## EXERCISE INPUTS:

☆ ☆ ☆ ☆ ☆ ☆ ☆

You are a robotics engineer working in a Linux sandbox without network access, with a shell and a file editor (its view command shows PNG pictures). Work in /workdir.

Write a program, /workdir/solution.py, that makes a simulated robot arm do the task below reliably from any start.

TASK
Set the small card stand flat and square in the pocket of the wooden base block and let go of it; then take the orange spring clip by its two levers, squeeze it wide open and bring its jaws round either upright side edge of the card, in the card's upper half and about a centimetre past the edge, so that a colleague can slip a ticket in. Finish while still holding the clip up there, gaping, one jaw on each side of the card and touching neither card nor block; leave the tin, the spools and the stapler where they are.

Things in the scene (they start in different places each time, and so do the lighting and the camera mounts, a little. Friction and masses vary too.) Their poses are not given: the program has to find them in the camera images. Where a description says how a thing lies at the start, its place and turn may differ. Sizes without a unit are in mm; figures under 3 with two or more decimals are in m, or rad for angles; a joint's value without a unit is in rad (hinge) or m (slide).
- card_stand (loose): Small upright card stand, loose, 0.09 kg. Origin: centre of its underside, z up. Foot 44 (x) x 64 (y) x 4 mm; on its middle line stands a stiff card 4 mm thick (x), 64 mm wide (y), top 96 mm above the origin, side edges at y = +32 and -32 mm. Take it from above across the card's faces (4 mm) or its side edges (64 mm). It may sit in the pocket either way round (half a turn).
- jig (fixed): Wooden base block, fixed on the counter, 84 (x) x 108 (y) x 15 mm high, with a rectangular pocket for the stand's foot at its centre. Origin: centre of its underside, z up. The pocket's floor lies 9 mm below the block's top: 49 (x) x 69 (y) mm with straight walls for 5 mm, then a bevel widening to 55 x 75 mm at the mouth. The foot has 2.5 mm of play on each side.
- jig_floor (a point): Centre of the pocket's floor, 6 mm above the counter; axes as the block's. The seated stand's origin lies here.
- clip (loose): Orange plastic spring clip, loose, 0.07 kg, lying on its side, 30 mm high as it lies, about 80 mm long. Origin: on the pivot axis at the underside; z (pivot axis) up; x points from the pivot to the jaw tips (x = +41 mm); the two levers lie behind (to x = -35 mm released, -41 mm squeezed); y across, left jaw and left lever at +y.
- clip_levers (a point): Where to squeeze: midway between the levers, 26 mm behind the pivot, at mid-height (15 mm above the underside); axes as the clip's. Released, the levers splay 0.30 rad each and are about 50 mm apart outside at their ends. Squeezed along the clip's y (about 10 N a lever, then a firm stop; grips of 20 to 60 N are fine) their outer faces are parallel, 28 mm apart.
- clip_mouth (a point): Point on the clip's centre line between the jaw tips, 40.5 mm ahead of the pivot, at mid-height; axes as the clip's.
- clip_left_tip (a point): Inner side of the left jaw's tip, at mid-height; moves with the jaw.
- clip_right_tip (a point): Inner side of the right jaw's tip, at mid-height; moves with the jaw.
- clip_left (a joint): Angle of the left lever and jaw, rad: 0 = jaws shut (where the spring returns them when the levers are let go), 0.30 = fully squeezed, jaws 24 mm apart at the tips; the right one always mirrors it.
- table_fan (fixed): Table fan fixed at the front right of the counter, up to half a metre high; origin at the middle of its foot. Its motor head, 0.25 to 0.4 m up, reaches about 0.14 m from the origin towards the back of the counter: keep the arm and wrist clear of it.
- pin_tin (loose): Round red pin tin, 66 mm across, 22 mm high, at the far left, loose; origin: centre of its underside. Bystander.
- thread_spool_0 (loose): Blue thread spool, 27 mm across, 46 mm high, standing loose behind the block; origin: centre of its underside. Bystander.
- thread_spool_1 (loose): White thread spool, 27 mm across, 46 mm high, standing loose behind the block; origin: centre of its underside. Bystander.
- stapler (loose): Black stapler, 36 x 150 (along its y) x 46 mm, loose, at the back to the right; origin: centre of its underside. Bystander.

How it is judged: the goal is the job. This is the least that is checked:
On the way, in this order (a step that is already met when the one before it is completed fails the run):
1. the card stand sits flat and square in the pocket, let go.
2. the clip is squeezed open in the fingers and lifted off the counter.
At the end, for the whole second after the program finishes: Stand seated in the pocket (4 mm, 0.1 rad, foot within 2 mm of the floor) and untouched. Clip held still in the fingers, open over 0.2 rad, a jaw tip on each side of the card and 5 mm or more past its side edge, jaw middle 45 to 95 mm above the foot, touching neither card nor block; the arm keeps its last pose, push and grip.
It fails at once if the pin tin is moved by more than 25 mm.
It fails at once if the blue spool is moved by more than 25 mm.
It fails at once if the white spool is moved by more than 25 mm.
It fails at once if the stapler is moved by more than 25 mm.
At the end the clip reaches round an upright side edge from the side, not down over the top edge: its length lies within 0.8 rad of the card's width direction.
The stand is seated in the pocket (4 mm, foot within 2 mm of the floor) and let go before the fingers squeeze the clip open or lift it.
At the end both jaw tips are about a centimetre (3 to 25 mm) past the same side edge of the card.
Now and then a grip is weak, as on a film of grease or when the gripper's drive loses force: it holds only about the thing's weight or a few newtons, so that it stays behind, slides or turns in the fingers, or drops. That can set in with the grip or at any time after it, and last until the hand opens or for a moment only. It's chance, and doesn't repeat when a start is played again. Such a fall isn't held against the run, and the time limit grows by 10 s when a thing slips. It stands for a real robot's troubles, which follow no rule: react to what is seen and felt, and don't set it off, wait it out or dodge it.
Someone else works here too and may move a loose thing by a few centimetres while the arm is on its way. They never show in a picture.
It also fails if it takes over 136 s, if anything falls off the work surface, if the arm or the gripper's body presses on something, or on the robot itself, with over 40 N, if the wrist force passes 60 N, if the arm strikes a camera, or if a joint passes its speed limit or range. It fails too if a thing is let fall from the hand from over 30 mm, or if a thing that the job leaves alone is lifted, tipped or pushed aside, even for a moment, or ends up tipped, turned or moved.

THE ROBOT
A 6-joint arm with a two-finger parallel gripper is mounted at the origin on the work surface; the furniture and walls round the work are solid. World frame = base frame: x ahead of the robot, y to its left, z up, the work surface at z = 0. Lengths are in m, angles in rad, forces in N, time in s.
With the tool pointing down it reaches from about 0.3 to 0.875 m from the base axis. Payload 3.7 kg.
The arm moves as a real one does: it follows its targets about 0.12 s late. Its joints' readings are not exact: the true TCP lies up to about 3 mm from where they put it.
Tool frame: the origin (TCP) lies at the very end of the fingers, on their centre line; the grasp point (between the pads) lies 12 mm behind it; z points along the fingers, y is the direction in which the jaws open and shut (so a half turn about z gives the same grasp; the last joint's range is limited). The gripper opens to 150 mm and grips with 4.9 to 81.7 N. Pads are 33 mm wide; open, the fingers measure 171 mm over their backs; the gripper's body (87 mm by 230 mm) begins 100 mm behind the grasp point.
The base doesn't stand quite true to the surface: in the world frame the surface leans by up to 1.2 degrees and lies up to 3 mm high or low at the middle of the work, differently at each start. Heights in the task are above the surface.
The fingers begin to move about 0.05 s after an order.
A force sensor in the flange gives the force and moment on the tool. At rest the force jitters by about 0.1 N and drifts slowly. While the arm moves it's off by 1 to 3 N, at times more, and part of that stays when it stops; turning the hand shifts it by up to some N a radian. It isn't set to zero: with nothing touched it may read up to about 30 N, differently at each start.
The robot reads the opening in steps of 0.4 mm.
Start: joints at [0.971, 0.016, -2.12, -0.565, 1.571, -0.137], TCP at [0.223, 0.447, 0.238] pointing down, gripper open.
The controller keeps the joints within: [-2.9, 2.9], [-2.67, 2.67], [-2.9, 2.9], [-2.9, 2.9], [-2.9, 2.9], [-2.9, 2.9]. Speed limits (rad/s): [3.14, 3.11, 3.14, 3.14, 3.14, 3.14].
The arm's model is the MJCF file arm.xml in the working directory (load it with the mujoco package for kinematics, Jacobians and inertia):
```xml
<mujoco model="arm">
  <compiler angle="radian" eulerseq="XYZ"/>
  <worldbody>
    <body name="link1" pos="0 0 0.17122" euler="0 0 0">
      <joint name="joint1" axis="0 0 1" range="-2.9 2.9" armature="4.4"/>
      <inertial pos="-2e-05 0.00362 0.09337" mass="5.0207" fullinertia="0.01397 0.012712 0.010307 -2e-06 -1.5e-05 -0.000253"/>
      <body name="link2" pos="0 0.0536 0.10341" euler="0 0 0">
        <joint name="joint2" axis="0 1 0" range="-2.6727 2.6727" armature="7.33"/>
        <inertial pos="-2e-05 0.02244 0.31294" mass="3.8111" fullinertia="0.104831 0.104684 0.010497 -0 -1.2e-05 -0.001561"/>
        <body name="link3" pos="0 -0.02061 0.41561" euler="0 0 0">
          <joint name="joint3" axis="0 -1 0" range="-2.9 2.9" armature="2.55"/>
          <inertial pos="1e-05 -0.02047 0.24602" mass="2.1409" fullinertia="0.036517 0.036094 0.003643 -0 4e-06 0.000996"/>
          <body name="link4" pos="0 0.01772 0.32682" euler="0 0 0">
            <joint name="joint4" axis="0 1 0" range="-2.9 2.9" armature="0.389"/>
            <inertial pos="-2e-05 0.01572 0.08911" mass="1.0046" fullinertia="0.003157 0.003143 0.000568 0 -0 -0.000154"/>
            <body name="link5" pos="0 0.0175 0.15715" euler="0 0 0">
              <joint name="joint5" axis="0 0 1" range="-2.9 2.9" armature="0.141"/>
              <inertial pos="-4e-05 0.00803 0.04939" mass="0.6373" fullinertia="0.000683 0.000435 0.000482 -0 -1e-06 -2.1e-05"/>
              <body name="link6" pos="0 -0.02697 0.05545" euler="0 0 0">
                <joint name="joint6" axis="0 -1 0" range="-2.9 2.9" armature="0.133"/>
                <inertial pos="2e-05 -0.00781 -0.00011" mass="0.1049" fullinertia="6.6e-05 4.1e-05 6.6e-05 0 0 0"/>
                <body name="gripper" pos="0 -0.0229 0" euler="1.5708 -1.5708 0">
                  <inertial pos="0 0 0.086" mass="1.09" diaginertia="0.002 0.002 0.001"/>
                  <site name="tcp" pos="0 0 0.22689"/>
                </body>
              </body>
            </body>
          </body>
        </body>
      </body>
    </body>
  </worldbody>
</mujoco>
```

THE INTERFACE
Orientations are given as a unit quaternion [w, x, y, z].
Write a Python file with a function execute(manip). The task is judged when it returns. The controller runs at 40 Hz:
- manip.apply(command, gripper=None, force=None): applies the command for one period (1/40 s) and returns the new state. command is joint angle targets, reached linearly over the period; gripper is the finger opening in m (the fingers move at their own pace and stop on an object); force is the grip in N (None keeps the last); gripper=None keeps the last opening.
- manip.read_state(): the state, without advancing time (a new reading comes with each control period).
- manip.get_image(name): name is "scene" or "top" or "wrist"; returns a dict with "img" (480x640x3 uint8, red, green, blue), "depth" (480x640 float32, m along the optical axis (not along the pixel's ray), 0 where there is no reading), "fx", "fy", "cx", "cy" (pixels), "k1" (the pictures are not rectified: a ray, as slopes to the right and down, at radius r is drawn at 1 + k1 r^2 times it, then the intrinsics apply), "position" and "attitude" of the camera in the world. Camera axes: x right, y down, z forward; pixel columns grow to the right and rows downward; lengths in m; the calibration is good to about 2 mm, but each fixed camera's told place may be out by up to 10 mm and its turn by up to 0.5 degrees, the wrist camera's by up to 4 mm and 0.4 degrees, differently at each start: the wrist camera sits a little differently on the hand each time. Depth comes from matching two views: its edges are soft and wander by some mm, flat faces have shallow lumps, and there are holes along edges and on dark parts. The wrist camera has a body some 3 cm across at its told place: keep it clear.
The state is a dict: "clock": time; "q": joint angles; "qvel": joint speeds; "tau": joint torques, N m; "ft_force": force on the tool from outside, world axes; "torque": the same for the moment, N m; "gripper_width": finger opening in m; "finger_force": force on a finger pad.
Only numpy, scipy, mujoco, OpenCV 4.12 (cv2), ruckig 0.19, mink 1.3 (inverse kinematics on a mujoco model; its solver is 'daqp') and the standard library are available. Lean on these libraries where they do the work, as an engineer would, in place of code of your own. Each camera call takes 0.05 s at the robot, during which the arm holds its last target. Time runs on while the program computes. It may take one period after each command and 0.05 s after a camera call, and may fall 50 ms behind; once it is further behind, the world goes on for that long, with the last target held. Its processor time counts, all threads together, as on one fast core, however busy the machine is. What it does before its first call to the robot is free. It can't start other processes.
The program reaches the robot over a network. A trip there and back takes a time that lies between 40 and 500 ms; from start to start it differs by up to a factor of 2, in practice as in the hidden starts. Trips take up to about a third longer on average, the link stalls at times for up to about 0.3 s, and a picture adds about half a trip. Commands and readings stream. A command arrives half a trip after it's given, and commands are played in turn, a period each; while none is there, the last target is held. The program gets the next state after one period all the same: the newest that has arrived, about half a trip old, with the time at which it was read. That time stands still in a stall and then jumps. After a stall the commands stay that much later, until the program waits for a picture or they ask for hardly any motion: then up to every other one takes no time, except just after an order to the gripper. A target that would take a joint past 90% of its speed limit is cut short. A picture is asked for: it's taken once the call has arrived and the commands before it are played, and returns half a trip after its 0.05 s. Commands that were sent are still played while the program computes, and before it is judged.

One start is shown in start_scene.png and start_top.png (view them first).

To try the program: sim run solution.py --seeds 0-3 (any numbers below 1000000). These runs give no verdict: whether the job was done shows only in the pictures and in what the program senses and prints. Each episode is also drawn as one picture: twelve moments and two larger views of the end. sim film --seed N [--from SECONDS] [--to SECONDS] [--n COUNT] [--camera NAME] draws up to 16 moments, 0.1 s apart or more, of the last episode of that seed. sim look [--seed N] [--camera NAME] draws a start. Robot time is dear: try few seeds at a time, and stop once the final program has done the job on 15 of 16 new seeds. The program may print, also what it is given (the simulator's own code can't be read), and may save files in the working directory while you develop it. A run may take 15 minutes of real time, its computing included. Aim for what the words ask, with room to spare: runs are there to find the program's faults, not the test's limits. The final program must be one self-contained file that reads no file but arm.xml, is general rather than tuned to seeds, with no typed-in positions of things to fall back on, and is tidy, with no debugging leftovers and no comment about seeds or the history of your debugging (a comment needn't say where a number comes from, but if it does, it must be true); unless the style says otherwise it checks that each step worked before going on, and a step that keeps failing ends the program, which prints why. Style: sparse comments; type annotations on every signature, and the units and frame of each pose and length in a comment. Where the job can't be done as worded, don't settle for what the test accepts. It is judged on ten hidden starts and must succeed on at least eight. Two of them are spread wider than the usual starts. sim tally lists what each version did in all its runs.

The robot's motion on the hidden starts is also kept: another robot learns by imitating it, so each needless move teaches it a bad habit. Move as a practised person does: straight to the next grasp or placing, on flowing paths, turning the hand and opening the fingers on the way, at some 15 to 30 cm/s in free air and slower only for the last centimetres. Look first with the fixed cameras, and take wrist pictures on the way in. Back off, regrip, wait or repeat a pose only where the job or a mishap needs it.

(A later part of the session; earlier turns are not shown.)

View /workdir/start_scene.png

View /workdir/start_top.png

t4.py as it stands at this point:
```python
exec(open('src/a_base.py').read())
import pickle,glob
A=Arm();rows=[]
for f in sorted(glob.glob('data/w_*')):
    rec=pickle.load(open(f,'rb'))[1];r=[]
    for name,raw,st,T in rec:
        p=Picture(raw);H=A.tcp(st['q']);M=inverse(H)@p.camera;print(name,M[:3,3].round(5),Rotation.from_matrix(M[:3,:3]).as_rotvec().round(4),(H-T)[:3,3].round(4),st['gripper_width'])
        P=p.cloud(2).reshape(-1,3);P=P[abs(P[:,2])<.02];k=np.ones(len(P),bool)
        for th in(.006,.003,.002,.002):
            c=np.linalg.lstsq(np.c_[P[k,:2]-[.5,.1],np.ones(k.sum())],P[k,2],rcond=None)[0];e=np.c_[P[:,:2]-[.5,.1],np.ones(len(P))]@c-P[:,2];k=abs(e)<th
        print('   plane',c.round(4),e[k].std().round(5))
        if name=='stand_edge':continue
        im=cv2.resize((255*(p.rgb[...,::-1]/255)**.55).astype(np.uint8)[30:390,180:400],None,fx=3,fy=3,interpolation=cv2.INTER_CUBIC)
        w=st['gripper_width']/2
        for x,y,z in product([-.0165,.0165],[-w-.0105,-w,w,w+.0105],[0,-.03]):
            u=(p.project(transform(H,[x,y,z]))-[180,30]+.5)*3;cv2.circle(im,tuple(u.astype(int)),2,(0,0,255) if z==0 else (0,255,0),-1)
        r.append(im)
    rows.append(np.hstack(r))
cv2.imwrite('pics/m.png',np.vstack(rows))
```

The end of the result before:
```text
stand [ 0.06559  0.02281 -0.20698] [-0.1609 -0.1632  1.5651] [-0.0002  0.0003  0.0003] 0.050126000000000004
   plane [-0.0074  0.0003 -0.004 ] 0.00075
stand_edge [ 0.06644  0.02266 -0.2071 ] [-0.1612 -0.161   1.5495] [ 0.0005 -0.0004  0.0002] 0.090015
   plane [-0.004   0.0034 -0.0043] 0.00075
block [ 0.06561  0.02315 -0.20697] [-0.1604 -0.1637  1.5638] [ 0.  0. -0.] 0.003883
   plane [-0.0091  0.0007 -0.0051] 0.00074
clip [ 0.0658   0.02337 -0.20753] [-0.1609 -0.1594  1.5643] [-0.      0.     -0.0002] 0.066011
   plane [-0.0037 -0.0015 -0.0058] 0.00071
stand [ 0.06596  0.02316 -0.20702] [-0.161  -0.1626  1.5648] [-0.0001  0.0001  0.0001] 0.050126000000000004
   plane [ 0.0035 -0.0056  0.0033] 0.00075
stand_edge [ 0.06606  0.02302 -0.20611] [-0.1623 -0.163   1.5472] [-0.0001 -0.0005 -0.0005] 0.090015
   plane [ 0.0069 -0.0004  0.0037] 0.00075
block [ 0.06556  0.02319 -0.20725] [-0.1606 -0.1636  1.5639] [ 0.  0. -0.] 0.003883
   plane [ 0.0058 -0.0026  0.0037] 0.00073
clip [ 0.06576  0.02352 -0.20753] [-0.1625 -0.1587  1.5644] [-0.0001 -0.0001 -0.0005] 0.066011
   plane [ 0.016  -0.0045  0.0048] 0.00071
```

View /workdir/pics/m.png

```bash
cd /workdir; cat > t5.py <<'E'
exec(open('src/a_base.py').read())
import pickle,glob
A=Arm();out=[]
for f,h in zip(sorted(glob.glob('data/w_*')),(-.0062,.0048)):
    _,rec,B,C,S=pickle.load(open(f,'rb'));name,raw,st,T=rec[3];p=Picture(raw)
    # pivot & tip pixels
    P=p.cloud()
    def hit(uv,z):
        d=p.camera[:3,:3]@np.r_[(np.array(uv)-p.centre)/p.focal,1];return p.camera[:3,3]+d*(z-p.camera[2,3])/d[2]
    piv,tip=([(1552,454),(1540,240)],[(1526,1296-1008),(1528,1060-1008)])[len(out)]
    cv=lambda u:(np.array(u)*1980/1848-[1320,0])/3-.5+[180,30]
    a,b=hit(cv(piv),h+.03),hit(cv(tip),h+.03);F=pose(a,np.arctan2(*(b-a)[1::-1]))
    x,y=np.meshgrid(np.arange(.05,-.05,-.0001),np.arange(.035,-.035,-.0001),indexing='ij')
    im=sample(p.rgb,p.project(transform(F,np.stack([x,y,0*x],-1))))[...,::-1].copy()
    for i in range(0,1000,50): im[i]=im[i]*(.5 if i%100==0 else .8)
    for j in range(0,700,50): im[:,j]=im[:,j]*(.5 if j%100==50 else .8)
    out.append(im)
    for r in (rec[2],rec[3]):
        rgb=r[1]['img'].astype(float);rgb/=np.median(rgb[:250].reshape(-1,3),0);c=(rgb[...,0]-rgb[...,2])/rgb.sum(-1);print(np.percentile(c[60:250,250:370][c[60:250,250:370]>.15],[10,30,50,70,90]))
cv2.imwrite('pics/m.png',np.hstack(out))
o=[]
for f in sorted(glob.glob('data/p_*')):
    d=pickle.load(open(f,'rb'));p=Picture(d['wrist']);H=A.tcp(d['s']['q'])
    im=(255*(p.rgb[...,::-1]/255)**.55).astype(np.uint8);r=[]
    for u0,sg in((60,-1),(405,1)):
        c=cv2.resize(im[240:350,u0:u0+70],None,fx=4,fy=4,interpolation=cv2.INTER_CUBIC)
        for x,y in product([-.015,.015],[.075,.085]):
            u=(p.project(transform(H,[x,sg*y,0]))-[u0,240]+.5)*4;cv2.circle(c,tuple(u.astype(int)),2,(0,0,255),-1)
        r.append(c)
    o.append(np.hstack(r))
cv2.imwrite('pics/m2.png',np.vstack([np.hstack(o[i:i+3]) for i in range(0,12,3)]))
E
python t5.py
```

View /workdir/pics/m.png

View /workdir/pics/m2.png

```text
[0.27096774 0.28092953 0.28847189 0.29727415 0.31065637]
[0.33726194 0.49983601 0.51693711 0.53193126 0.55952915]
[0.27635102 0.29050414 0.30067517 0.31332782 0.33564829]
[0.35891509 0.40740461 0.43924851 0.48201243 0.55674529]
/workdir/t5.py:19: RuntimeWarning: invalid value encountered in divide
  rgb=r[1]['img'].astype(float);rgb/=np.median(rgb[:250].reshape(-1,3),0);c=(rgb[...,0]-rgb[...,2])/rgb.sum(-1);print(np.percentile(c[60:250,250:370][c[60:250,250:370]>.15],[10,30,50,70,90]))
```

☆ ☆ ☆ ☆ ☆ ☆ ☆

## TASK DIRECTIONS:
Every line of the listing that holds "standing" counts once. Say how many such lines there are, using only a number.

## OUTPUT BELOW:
2